On retrouve ainsi réunis dans chaque notice les critères qui justifient la sélection et la présentation de ces « grandes » institutions – les titres élogieux de chacune formant à eux seuls un kaléidoscope de leurs missions et des enjeux culturels, sociétaux, économiques auxquels elles répondent.
Il ne s’agit donc pas simplement d’un livre de photographies. Bien qu’une iconographie abondante illustre le propos : bâtiment de l’extérieur et espaces intérieurs, mettant en valeur l’architecture et les espaces tout autant que les services au public et les usagers eux-mêmes. Certaines photographies en pleine page disent le caractère majestueux de bâtiments conçus comme des écrins, en de grands gestes architecturaux. Les espaces intérieurs sont aussi mis à l’honneur, en particulier les élégants et lumineux atriums (Bibliothèque royale à Copenhague, nouvelle Bibliothèque à Riga, ou la Thomas Fisher Rare Book Library à Toronto). Ces bâtiments suscitent admiration, étonnement, voire une certaine fascination. Si la reproduction de pièces rares et anciennes rend visible aussi la fonction de conservation par les bibliothèques, on peut regretter que les espaces de travail soient absents alors même que plusieurs auteurs font mention de la réflexion qui a présidé au choix de leur disposition.
Une bibliographie courte permet de prolonger la lecture et d’approfondir la connaissance de l’institution.
Un encart en fin d’article présente des données chiffrées : superficie, nombre de documents, nombre de documents empruntés, montant du budget d’acquisition, nombre de personnels et d’ETP, de places de travail, d’entrées annuelles – détaillés en distinguant les consultations en ligne, les catégories de personnels, le budget par secteur d’acquisition ou par type de documents, les catégories de population desservie.

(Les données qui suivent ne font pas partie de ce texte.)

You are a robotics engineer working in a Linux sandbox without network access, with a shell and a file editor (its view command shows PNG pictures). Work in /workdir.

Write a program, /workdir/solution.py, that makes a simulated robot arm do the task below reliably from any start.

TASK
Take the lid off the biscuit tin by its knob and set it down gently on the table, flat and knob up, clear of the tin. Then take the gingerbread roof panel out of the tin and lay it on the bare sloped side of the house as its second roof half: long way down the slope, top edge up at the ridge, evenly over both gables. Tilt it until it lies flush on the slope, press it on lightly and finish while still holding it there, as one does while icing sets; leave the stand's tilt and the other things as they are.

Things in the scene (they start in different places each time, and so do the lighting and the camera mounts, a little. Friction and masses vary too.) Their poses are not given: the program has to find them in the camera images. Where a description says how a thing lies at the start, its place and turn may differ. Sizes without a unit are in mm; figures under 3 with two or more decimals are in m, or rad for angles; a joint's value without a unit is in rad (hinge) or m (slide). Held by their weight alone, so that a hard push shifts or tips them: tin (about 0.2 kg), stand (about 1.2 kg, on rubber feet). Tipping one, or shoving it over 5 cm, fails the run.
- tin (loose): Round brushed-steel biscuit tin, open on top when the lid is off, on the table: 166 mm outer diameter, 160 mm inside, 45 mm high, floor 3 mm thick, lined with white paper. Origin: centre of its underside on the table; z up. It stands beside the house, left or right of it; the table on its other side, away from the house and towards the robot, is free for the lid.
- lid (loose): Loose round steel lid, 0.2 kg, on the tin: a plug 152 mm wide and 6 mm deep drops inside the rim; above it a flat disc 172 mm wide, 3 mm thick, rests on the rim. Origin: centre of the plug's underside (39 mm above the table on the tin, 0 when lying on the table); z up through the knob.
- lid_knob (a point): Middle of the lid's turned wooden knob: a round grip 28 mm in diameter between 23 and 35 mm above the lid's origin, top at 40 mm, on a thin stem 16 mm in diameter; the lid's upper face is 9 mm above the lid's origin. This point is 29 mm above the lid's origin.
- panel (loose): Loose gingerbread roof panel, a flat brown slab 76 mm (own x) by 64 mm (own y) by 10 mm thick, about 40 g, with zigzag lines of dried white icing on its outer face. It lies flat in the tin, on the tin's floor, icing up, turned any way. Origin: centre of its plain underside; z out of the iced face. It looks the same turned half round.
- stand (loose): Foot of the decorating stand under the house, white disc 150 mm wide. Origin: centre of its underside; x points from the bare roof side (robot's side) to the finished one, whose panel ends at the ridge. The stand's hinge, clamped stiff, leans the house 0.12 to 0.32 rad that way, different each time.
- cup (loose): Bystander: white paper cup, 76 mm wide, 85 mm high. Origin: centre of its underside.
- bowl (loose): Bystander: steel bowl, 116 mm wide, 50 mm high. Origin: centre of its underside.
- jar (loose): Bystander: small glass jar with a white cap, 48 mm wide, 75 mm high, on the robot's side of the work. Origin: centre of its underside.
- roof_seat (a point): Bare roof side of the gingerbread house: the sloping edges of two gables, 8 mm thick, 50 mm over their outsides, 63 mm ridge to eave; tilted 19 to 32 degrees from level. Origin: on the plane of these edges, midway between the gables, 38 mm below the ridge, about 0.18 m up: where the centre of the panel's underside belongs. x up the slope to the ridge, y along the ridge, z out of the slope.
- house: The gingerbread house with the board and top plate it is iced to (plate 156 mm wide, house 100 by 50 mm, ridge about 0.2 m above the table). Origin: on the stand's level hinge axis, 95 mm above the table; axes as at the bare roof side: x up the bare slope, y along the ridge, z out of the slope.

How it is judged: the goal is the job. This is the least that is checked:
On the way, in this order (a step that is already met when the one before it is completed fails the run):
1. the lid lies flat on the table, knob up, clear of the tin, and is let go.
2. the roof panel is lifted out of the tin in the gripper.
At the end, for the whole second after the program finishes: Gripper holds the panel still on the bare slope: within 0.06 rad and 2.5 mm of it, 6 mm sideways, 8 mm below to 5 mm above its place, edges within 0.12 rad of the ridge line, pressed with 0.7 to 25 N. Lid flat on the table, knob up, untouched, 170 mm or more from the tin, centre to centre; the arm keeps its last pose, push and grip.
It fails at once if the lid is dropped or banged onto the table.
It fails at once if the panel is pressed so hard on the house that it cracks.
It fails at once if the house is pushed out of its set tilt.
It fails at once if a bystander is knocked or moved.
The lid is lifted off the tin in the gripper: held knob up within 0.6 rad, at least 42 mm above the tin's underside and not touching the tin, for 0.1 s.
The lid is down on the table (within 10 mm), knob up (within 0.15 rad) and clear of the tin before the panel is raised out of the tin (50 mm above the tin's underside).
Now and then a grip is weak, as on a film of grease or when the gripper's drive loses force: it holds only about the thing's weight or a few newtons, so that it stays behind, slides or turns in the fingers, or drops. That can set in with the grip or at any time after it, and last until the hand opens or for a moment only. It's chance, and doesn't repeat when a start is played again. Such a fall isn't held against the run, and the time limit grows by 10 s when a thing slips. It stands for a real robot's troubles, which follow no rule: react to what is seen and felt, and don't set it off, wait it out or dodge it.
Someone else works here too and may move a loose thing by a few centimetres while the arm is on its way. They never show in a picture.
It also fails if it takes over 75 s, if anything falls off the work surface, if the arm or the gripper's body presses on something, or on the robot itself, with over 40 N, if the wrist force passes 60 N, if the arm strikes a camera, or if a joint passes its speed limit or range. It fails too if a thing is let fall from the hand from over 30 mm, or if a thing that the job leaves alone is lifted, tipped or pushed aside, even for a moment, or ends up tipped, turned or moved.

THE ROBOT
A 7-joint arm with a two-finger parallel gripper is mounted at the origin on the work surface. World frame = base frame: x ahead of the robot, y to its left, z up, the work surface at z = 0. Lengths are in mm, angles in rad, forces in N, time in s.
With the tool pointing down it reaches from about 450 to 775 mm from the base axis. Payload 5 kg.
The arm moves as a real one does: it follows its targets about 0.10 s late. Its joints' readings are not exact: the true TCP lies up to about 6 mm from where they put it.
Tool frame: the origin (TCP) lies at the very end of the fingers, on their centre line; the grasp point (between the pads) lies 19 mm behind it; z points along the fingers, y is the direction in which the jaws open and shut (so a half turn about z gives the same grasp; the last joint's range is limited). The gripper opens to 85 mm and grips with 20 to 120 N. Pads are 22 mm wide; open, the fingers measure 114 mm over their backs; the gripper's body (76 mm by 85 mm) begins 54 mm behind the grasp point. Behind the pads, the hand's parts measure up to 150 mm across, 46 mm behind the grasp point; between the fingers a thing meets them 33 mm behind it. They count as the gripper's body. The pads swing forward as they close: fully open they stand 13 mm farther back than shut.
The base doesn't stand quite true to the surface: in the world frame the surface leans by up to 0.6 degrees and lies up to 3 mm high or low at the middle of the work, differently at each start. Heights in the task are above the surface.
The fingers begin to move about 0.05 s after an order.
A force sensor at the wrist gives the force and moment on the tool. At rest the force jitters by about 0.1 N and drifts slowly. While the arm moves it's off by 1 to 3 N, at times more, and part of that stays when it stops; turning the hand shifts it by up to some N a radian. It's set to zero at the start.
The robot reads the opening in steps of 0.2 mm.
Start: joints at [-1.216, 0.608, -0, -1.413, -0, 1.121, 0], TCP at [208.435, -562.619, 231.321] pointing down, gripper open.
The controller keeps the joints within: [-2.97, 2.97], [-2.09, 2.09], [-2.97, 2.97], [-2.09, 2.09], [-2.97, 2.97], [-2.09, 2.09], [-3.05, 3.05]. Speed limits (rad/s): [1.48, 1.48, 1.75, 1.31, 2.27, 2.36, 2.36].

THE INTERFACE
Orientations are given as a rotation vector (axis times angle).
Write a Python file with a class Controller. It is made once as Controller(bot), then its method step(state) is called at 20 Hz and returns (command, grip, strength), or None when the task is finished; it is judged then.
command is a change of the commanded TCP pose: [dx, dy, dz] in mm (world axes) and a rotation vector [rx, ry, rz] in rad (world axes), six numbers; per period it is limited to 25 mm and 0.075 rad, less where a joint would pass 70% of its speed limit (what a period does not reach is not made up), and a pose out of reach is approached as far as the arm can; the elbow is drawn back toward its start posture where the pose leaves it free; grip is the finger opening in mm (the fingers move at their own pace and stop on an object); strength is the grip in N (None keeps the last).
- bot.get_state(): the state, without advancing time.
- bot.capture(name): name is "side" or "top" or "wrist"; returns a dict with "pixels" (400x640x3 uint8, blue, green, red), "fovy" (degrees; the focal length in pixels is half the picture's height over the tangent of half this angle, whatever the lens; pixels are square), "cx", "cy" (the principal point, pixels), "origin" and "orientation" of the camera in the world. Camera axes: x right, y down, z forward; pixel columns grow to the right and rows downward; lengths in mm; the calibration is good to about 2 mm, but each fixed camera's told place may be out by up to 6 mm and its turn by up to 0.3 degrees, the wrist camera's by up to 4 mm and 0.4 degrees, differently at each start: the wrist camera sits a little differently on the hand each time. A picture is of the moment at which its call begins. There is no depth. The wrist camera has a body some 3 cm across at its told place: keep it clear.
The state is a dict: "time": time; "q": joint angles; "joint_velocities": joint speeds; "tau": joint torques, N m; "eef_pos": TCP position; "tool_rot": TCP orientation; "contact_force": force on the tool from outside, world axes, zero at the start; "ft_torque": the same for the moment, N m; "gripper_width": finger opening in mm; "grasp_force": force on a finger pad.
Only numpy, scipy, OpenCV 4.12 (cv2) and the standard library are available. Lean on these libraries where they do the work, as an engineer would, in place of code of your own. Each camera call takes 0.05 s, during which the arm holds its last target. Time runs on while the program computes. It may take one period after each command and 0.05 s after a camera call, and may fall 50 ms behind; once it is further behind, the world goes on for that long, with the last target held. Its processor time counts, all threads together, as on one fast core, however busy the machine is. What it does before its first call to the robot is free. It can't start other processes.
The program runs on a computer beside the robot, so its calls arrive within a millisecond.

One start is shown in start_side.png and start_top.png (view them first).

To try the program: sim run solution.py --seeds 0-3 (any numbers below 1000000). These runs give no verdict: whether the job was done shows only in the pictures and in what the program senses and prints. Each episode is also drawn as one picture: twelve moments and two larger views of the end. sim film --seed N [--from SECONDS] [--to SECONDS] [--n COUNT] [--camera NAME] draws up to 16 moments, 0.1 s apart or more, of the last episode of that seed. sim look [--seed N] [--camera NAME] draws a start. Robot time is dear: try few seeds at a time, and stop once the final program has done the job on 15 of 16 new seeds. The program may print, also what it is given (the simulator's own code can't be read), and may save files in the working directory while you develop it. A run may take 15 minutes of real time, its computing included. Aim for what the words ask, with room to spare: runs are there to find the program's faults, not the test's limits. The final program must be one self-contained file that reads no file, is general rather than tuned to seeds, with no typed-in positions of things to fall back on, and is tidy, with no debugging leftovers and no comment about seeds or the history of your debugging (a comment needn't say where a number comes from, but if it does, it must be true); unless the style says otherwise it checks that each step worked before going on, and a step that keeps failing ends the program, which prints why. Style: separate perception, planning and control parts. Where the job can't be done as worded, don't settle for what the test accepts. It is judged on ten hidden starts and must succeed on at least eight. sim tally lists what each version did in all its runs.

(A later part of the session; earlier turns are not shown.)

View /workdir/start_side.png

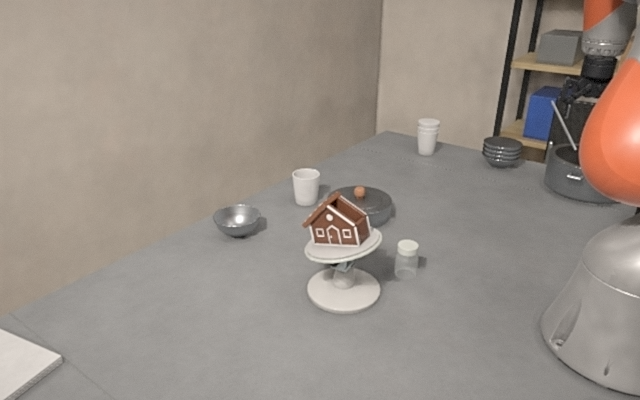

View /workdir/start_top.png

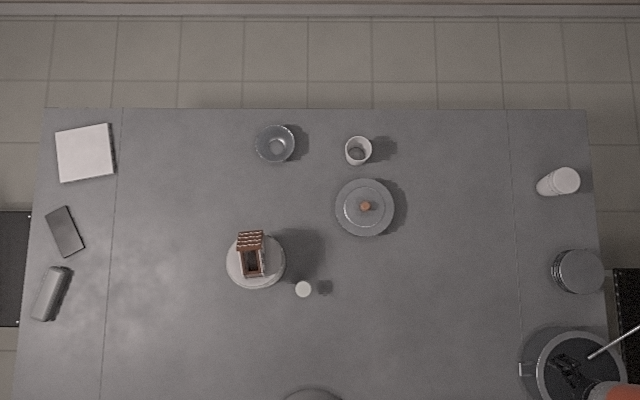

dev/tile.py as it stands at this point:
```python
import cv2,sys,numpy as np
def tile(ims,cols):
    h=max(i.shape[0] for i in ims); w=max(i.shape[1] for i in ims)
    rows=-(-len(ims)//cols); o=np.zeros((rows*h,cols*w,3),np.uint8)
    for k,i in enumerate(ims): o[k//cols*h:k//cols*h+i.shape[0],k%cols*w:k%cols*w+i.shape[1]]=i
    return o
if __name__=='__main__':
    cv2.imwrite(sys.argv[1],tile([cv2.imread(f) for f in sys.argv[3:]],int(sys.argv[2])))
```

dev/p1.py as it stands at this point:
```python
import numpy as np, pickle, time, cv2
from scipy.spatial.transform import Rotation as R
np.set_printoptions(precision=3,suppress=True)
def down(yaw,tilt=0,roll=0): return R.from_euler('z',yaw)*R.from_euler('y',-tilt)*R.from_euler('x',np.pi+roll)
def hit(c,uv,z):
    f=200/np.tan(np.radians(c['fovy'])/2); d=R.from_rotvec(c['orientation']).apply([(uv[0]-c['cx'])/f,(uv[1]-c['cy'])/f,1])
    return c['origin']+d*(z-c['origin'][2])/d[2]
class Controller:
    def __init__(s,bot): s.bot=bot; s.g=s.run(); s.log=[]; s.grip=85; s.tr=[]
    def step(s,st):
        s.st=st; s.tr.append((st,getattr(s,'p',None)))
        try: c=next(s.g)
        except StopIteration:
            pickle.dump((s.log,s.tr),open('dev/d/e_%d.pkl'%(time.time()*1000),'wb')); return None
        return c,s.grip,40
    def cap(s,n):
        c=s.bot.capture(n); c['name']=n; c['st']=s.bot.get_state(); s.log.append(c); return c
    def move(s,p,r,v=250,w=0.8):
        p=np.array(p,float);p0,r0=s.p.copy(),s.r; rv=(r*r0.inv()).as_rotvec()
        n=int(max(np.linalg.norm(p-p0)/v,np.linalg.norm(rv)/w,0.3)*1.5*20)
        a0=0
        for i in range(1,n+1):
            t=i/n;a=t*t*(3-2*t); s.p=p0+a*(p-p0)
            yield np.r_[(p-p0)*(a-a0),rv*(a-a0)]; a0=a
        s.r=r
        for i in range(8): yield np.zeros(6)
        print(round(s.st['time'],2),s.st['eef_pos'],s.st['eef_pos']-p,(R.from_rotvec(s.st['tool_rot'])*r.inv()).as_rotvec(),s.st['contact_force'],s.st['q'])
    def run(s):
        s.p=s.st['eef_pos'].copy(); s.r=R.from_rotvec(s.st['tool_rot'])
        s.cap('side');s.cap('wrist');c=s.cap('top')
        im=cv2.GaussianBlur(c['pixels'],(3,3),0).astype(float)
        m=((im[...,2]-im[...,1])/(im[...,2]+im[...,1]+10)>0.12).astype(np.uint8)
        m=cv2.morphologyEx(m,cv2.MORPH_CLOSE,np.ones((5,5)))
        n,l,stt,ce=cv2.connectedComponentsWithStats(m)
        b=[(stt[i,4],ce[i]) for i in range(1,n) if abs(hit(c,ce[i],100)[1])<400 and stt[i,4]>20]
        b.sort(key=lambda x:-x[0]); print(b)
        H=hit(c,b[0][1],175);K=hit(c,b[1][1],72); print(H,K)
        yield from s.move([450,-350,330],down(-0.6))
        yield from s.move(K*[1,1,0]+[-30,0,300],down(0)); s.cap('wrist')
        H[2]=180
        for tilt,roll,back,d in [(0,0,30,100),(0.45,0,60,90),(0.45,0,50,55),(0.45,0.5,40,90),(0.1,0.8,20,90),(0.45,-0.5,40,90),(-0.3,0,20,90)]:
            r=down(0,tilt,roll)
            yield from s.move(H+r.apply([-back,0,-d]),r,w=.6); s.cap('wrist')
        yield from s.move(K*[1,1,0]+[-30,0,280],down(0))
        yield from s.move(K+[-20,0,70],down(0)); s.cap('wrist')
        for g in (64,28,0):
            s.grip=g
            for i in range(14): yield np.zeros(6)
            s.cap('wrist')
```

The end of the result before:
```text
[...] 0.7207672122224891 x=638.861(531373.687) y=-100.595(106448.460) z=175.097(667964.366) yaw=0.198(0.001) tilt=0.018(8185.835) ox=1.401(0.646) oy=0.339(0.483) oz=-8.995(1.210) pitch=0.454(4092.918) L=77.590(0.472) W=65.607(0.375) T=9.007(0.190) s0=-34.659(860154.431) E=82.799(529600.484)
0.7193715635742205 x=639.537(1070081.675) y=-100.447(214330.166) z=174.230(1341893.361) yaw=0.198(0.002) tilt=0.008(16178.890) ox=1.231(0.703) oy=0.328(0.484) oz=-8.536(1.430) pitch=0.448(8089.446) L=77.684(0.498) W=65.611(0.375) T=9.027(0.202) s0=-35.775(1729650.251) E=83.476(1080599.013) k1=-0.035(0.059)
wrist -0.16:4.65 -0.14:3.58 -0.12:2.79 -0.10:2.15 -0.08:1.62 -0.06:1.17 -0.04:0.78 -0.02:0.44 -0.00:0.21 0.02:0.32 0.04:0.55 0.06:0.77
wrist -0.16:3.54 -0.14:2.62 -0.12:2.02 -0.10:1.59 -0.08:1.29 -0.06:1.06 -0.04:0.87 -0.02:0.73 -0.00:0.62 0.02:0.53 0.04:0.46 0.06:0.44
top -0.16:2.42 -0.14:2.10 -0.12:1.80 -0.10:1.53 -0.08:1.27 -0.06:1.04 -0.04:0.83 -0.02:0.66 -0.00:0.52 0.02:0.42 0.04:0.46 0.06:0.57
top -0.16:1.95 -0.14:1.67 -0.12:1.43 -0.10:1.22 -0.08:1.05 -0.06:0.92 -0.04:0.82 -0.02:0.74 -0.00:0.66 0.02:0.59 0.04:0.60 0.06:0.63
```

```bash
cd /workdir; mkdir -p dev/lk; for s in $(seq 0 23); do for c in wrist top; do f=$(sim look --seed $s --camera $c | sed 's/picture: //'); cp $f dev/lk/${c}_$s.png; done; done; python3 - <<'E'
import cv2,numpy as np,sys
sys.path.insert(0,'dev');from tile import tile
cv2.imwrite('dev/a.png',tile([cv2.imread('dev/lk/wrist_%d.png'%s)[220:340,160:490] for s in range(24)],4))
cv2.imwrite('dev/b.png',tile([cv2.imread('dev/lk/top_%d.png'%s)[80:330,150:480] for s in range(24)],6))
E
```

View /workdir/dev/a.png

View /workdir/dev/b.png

Si ces bibliothèques ont bien chacune leur identité, ces notices montrent que, par-delà leurs spécificités, elles marient esthétique, ergonomie, fonctionnalités, services innovants, collections spectaculaires et de haut niveau. Elles ont l’ambition de réussir la dialectique entre le lieu de travail, de solitude studieuse, le lieu de conservation et l’espace social de rencontre, d’échange, de consultation des fonds, de services personnalisés et collectifs. Ce tour du monde de quarante bibliothèques réussit une belle et indispensable démonstration qui confortera les professionnels et convaincra ceux qui s’interrogeraient encore sur le rôle et la nécessité des bibliothèques.